Lowpass-filtering at 99 kHz cancels the high-frequency component (202 kHz) and
transmits the signal at 82 kHz, which is the frequency of the playback signal
delivered to the bat. Hence, it stimulates an echo that is shifted 2 kHz above
the bat's own call frequency. The difference between the first and second
pure-tone signals used for heterodyning therefore determines the size of the
frequency shift induced in the playback signal. Since each heterodyning step
results in two components that are far more than one octave apart (20
versus 140 kHz, and 82 versus 202 kHz, respectively), they
can be easily and reliably separated by filtering.

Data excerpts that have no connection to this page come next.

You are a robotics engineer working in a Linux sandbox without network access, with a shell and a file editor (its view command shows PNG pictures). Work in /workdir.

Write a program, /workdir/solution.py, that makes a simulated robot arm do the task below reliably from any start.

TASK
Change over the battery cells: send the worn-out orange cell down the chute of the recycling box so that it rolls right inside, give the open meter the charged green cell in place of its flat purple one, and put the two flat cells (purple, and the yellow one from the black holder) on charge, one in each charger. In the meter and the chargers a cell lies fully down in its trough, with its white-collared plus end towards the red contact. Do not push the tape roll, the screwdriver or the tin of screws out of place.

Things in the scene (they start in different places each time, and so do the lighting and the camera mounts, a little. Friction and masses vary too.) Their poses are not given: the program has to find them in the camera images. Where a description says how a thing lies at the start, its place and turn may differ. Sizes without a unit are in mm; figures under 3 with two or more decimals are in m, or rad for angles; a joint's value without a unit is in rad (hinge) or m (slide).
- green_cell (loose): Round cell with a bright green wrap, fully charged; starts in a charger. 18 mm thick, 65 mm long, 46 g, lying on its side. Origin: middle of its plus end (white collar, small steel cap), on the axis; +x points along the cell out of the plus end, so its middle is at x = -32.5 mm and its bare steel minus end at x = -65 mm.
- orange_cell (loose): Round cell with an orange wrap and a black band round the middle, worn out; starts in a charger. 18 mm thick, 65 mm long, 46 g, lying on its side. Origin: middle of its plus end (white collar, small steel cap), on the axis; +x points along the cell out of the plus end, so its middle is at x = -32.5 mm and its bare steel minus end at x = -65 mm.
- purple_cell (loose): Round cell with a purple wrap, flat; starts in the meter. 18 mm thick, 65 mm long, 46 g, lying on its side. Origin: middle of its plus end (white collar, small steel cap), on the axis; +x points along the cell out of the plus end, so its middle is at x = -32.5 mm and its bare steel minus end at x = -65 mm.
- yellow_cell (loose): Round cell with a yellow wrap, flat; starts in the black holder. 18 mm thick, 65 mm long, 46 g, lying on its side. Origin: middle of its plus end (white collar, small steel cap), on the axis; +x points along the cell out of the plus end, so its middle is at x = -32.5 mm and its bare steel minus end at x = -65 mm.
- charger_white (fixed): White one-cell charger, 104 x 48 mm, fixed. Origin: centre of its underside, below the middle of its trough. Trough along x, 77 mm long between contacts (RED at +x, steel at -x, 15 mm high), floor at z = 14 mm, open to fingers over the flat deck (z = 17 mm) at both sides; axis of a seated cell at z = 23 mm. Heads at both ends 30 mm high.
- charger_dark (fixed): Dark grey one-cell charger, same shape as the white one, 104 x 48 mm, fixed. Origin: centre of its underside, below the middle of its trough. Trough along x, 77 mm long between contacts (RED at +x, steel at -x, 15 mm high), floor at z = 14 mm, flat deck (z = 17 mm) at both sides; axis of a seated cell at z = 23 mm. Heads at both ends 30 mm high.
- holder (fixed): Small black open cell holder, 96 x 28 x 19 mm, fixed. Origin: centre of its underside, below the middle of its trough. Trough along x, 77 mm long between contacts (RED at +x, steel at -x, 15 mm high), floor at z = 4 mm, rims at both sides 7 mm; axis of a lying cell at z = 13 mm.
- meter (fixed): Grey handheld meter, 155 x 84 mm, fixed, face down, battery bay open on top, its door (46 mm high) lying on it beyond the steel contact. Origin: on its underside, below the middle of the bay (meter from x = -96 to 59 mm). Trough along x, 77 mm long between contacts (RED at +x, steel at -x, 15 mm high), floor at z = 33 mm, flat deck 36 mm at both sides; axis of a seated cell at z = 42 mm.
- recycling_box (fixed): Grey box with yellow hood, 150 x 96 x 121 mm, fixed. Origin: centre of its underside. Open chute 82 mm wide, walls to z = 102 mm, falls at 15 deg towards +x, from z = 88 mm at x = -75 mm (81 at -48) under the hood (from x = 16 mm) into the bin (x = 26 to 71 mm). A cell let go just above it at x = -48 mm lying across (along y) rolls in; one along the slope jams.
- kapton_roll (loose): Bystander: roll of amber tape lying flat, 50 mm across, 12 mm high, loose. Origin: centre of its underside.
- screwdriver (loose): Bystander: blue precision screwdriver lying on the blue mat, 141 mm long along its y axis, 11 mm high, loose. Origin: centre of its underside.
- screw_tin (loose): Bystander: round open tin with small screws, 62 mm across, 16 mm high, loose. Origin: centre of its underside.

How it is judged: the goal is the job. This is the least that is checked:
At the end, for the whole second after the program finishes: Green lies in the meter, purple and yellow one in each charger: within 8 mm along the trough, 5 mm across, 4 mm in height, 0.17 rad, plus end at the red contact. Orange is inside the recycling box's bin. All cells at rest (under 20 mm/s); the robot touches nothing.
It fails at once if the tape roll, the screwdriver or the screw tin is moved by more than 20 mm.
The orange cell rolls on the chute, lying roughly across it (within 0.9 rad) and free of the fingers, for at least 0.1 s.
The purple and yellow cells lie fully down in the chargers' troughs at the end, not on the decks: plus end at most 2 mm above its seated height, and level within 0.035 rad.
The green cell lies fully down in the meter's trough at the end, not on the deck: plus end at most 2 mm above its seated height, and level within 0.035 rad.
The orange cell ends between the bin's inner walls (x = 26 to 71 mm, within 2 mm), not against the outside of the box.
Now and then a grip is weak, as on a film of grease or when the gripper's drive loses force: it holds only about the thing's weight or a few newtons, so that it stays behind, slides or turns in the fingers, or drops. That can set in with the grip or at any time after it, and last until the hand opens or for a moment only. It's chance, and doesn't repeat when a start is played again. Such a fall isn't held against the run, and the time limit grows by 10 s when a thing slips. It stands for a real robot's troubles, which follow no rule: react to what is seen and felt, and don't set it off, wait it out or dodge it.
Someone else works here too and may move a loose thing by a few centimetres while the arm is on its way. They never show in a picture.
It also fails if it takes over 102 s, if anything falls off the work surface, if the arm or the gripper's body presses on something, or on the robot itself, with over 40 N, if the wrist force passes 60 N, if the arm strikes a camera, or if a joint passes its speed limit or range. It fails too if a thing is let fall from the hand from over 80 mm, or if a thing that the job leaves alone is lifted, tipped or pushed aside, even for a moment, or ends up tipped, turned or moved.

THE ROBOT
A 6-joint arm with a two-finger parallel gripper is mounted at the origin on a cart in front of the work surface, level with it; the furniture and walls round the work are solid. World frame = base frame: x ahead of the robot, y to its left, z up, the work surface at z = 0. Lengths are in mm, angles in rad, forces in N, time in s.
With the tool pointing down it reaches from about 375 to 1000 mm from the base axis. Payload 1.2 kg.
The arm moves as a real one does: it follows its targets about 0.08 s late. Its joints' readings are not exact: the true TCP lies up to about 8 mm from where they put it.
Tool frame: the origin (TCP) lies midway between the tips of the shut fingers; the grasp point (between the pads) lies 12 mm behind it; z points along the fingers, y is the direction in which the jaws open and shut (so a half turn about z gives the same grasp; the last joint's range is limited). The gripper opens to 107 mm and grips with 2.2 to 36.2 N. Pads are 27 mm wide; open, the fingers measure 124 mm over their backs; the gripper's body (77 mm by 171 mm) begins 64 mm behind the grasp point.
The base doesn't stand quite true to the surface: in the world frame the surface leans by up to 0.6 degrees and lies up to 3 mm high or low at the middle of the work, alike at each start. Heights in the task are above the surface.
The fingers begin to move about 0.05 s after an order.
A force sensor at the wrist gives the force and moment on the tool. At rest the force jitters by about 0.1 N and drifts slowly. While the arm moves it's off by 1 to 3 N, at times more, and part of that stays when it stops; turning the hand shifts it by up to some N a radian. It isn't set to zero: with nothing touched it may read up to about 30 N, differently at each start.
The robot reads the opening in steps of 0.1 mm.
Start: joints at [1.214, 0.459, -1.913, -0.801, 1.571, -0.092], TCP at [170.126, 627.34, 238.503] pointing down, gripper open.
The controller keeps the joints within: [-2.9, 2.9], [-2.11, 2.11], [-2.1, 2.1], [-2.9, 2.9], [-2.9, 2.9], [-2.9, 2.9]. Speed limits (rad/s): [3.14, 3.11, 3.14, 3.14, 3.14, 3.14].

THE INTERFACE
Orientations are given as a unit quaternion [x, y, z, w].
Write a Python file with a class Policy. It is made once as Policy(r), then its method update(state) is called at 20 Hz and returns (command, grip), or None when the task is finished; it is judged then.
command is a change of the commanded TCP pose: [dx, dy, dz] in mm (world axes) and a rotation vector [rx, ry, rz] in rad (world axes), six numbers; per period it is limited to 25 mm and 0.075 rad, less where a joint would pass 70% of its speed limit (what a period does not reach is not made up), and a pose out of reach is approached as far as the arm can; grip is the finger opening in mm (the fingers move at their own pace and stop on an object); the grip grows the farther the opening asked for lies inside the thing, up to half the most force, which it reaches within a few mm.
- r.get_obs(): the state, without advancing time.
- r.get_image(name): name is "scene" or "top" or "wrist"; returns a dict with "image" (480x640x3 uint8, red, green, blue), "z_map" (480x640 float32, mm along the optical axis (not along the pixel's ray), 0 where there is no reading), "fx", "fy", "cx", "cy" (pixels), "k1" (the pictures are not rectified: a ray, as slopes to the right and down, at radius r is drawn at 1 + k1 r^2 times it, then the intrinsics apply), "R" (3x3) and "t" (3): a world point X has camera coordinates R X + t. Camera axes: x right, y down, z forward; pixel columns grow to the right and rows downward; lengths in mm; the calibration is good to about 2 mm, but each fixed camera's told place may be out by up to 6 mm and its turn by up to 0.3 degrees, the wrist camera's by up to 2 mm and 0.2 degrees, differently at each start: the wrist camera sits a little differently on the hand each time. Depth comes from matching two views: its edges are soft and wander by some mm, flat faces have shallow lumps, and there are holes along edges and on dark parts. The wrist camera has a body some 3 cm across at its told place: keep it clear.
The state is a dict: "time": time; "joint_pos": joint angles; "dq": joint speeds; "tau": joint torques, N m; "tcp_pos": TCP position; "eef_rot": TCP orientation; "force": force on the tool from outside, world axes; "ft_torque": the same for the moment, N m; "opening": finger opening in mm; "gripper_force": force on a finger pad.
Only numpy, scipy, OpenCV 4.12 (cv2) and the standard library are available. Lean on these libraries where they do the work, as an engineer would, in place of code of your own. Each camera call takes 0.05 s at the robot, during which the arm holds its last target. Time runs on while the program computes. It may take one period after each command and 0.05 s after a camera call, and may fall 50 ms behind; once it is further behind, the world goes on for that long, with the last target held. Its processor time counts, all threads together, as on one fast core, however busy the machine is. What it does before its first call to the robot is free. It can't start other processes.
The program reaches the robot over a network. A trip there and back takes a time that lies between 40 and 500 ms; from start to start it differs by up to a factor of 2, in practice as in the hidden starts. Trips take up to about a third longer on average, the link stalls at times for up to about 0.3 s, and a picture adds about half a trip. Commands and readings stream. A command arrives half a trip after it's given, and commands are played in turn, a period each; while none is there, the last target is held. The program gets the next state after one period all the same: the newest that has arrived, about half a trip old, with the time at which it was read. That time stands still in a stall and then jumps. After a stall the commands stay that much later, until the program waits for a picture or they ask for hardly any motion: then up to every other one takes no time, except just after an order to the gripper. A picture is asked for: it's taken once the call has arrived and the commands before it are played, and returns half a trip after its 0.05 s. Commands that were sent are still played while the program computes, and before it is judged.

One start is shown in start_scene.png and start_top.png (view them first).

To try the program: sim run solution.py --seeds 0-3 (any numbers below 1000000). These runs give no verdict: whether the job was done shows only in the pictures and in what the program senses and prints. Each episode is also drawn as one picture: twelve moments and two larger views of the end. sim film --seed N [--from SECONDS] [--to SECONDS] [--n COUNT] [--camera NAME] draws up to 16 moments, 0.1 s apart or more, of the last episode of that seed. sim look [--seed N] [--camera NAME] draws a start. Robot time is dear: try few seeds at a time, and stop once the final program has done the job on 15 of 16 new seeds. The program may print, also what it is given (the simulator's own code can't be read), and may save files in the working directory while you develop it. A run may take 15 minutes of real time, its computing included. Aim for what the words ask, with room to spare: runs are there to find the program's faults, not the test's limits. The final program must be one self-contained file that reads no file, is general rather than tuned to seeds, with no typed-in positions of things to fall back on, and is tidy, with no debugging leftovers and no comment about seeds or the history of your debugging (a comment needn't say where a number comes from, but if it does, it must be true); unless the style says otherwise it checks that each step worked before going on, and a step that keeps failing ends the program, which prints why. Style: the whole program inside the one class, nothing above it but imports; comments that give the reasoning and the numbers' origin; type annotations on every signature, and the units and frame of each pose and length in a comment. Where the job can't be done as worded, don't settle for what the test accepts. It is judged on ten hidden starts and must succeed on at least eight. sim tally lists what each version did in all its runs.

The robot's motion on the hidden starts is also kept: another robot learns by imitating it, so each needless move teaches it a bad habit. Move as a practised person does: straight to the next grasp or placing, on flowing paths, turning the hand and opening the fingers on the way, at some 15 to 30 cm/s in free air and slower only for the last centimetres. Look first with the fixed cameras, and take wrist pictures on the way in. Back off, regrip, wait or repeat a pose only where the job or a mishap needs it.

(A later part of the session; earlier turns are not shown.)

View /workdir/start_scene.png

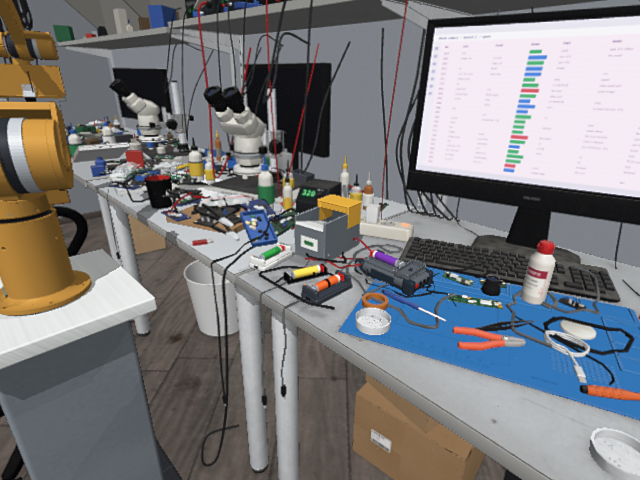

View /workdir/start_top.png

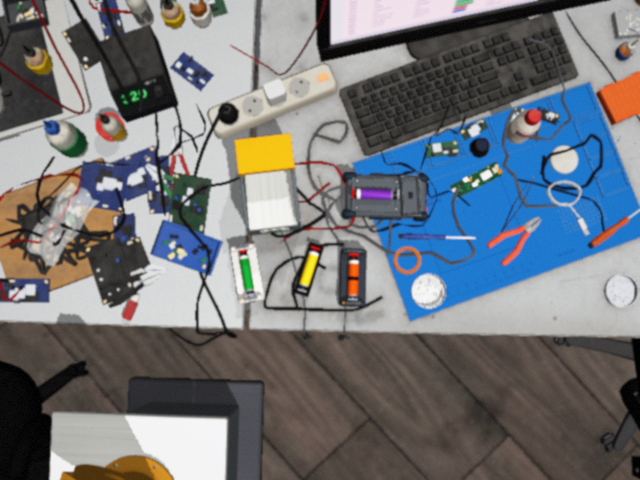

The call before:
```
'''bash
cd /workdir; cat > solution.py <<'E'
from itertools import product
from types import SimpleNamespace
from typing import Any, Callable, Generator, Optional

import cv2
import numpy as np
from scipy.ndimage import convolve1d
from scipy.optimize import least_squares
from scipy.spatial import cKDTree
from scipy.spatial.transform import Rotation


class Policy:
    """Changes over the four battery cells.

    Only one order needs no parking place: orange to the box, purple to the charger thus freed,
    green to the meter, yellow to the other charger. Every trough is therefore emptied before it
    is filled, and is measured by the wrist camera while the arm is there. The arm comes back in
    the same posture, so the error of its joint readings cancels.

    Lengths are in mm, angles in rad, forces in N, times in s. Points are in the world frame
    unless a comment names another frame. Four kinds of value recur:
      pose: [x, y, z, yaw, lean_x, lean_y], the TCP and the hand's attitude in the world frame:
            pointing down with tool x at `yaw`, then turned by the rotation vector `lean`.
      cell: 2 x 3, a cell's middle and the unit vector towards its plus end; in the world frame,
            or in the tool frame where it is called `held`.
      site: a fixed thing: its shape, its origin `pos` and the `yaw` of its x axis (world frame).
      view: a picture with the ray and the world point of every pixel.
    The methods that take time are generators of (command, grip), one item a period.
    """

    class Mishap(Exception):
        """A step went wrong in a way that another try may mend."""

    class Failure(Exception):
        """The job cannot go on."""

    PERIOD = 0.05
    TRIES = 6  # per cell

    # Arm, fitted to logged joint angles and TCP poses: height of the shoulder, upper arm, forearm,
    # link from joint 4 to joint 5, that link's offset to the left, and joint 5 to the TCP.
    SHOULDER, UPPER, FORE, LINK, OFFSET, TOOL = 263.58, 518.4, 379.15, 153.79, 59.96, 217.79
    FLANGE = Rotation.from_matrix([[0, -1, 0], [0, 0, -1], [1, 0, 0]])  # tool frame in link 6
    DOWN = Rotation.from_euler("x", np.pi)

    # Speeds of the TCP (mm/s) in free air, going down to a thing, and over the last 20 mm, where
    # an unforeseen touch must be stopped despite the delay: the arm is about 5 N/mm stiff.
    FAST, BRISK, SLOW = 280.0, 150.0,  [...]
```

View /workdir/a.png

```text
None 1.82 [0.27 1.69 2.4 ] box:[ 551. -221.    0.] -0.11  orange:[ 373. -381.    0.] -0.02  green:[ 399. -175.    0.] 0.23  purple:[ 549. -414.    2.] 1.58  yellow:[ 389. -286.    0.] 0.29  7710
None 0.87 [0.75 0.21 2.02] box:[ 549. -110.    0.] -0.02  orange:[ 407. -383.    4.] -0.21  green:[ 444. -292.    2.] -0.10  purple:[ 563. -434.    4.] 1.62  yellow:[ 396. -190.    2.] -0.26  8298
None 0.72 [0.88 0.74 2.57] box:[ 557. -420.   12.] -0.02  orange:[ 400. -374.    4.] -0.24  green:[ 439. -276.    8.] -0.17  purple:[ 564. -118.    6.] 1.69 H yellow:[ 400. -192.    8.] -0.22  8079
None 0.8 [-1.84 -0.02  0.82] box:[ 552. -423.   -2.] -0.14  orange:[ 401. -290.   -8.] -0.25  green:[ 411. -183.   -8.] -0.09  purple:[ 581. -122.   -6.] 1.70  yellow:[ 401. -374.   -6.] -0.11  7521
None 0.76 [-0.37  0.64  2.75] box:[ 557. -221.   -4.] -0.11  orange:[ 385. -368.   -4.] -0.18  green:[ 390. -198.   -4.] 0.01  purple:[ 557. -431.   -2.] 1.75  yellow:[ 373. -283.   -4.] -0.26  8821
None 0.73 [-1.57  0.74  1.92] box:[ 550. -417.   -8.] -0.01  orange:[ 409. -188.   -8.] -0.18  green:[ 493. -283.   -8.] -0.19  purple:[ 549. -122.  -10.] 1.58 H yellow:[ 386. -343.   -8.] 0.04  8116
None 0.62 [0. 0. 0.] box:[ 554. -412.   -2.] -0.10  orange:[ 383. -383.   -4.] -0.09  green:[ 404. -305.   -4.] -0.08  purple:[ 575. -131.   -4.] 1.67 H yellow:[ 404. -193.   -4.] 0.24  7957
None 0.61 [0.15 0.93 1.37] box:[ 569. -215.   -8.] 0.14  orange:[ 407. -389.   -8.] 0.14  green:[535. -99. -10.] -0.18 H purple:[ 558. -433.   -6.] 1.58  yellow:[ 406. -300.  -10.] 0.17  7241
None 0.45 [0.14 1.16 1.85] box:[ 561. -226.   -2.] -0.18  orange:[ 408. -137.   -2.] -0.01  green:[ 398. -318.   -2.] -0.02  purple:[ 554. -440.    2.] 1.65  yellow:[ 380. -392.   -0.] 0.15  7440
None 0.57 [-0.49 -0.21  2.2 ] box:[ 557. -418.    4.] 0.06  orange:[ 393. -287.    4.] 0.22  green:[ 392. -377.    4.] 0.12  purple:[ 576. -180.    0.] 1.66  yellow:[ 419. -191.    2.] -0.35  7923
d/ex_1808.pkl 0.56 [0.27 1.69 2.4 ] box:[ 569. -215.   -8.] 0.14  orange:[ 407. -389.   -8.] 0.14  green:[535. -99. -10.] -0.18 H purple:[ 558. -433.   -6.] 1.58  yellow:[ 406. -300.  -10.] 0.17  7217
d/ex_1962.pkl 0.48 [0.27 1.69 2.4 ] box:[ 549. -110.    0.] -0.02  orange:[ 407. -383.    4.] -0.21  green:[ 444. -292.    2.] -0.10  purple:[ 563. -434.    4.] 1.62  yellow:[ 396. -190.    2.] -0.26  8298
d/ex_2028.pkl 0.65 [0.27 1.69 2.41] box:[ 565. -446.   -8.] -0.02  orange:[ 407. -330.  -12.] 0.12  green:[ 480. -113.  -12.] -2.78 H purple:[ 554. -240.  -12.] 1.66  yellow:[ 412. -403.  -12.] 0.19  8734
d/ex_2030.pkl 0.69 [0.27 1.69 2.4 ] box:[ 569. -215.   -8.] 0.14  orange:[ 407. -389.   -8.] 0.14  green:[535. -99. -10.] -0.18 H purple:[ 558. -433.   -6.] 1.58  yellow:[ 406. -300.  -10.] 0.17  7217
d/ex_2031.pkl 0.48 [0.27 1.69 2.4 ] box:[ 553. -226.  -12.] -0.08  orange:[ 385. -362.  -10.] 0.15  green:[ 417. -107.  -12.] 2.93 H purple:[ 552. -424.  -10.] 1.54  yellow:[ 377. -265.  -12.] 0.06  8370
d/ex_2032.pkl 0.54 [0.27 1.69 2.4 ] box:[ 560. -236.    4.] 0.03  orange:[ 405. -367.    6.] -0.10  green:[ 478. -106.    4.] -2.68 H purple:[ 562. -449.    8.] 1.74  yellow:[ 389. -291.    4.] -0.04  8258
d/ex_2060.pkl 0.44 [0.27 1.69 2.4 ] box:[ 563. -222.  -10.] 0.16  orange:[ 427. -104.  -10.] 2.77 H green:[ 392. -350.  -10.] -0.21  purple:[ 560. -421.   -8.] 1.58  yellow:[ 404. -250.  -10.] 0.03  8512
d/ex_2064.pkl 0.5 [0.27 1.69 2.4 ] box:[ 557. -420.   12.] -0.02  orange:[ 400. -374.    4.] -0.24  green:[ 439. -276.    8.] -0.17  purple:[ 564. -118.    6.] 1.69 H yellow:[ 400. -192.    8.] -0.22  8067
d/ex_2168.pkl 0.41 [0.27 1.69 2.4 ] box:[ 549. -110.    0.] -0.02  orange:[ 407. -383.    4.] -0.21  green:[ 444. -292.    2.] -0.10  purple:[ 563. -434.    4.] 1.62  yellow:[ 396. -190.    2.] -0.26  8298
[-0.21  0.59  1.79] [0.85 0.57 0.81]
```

Call frequency, call amplitude and time course and the size of the induced frequency shift in the echo mimic were analyzed using commercially available signal-analysis statistics software (`Signal' Engineering Design, Belmont, MA, USA; SigmaStat and SigmaPlot, Jandel Corp., San Rafael, CA, USA).
Experiments were performed in an anechoic chamber (28°C, >50%
relative humidity) where echoes reflected from the walls were below the noise
level of our recording system (i.e. <45 dB SPL). The bats' calls were
recorded by a -inch ultrasonic microphone and amplifier (Brüel
& Kjær; Nærum, Denmark) positioned 15 cm in front of the bat's
nostrils, electronically delayed by 4 ms (custom-built delay line),
heterodyned (model DS335 function generators, accuracy greater than 0.01 Hz at
80 kHz; Stanford Research Systems, Sunnyvale, CA, USA), high- and subsequently
lowpass-filtered (99 kHz each; digital two-channel filter, model SR650,
roll-off 115 dB per octave; Stanford Research Systems, Sunnyvale, CA, USA) and
then played back via a power amplifier (Krohn-Hite, model 7500, Avon,
MA, USA) and a condenser-type ultrasonic loudspeaker (Panasonic Inc.;
Secaucus, NJ, USA).
The loudspeaker was positioned at a distance of 15 cm from the bat's right
or left pinna and at angles of approximately 30° lateral from (azimuth)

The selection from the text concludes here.